Myeloid cells have been reported to precede T cell cardiac infiltration in response to cardiac pressure overload. Because CD43 is also expressed in myeloid cells, we next analyzed the presence of CD11b+ myeloid cells in Sham and TAC hearts from WT and CD43−/− mice. Immunohistochemistry was performed to visualize and quantify infiltrating CD11b+ in LV cross sections (Figures 4A,B). We found that infiltration of CD11b+ cells was similarly increased both in WT and CD43−/− mice in response to TAC. Myeloid cell CD43 has been reported to modulate macrophage function in the context of atherosclerosis. Thus, we hypothesized that monocytes from WT and CD43−/− were phenotypically different. We focused on the monocyte pro-inflammatory phenotype and tested this hypothesis in vitro using BM-derived monocytes from CD43−/− and WT mice in in vitro conditions that induce polarization toward the type-2 anti-inflammatory macrophages (also known as M2) that express Arg-1, or toward type-1 pro-inflammatory macrophages (also known as M1) expressing iNOS. LPS induced similar transformation of WT and CD43−/− BM-derived monocytes toward M1 macrophages, using iNOS as a readout (Figure 4C), indicating that CD43 does not contribute to pro-inflammatory macrophage transformation in vitro. In contrast, IL-4 treatment resulted in increased Arg-1 expression in CD43−/− monocytes compared to WT monocytes, supporting that CD43 prevents the formation of anti-inflammatory M2 macrophages in M2 polarizing conditions in vitro (Figure 4D).
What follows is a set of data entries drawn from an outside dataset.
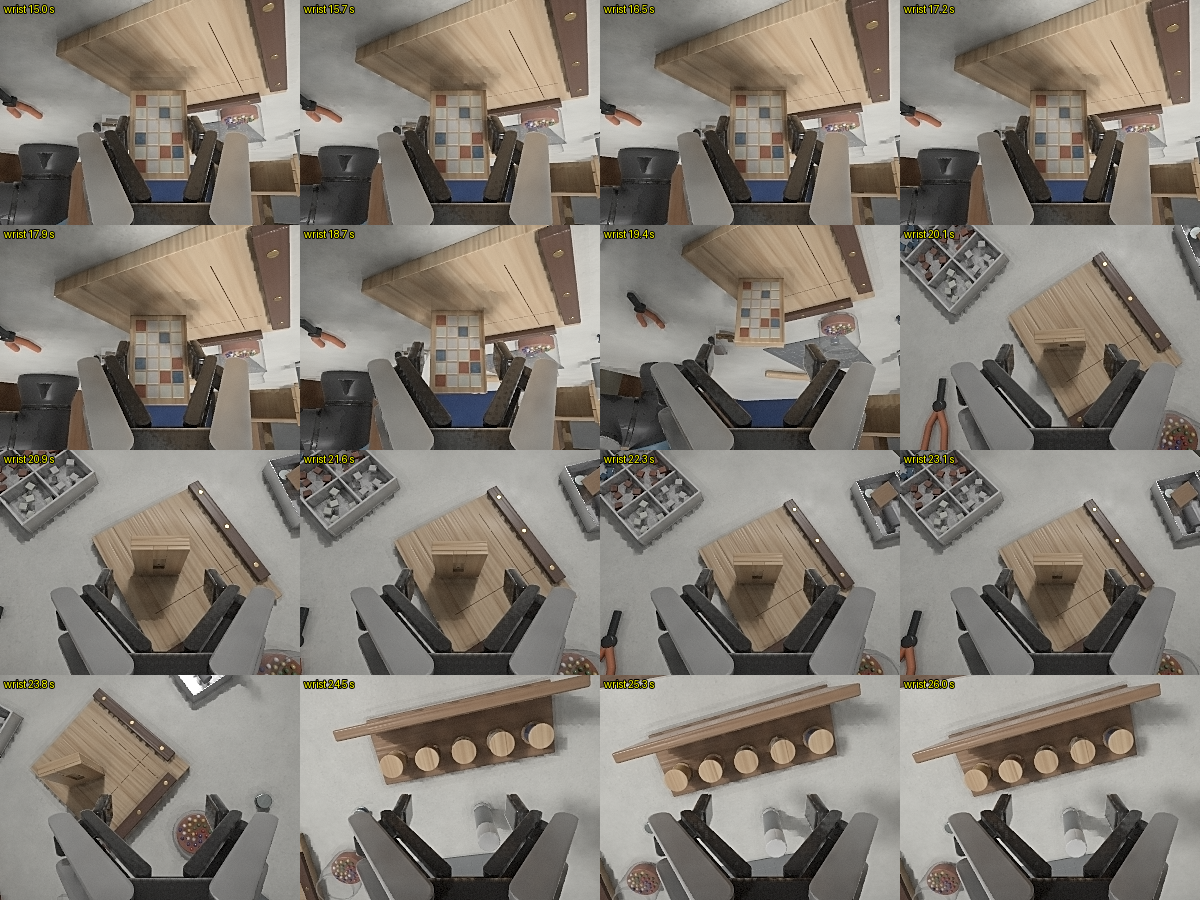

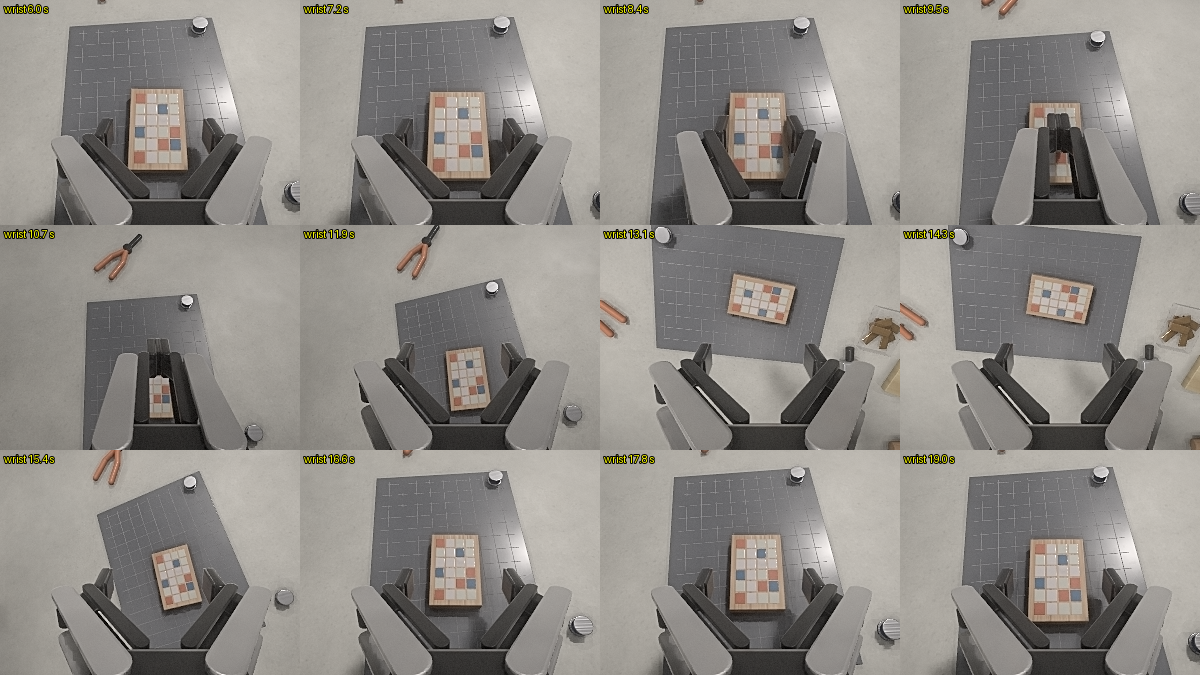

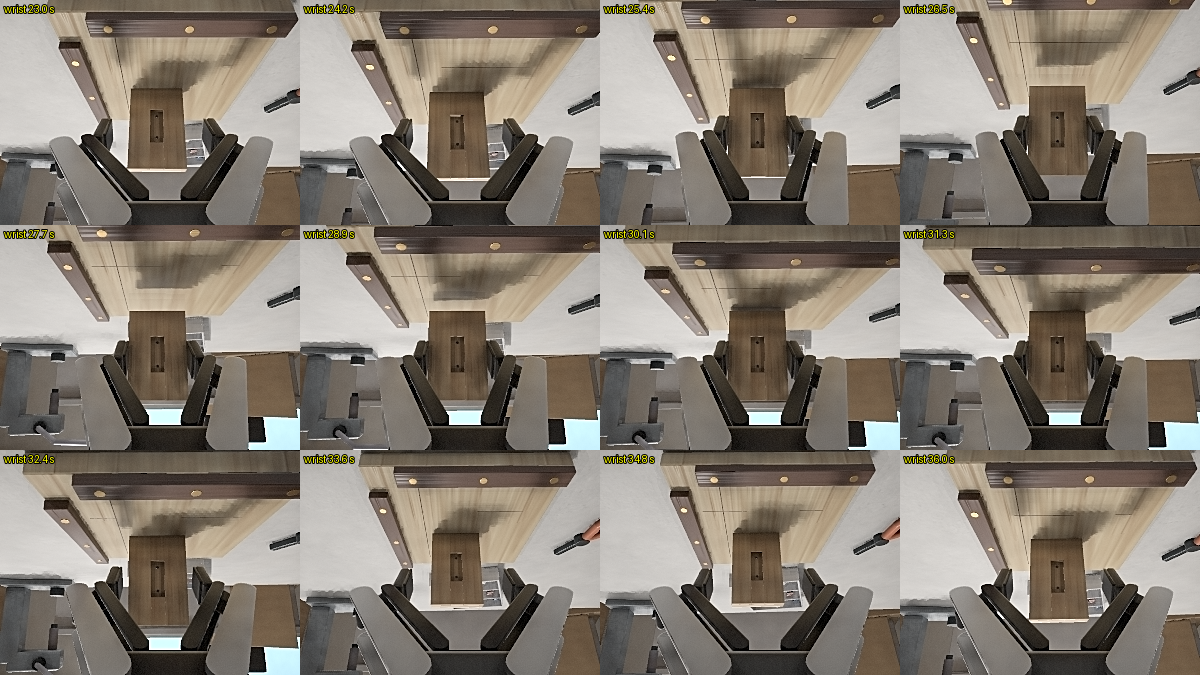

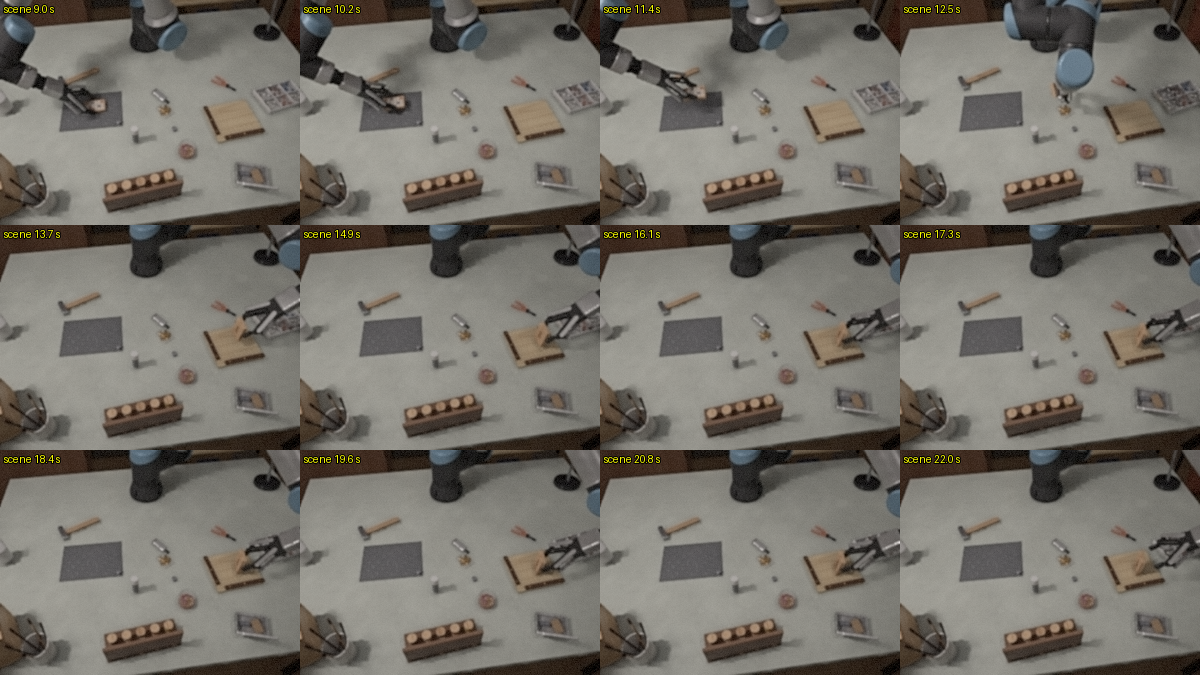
The pro-inflammatory cytokine TNF-α, which can be released by pro-inflammatory macrophages, was also similarly increased in the hearts of WT and CD43−/− mice in response to cardiac pressure overload, compared to Sham controls, suggesting that CD43 does not contribute to cardiac TNF-α expression in experimental HF (Figure 4E). A characteristic of pro-inflammatory cardiac infiltrating myeloid cells is the production of the chemokine CXCL10, which is a potent chemoattractant for Th1 cells and is mainly secreted by immune cells (Ngwenyama et al., 2019; Anastasiou et al., 2021). Given the striking decrease of CD4+ T cells in the CD43−/− TAC hearts, we next investigated cardiac CXCL10 expression. We found that cardiac CXCL10 expression was reduced in CD43−/− mice compared to WT mice in response to cardiac pressure overload induced by TAC (Figure 4F). Taken together, these data indicate that CD43 does not contribute to CD11b+ myeloid cell infiltration to the heart after TAC yet it modulates cardiac CXCL10 expression in response to TAC in vivo, and contributes to anti-inflammatory M2 macrophage differentiation in in vitro polarizing conditions.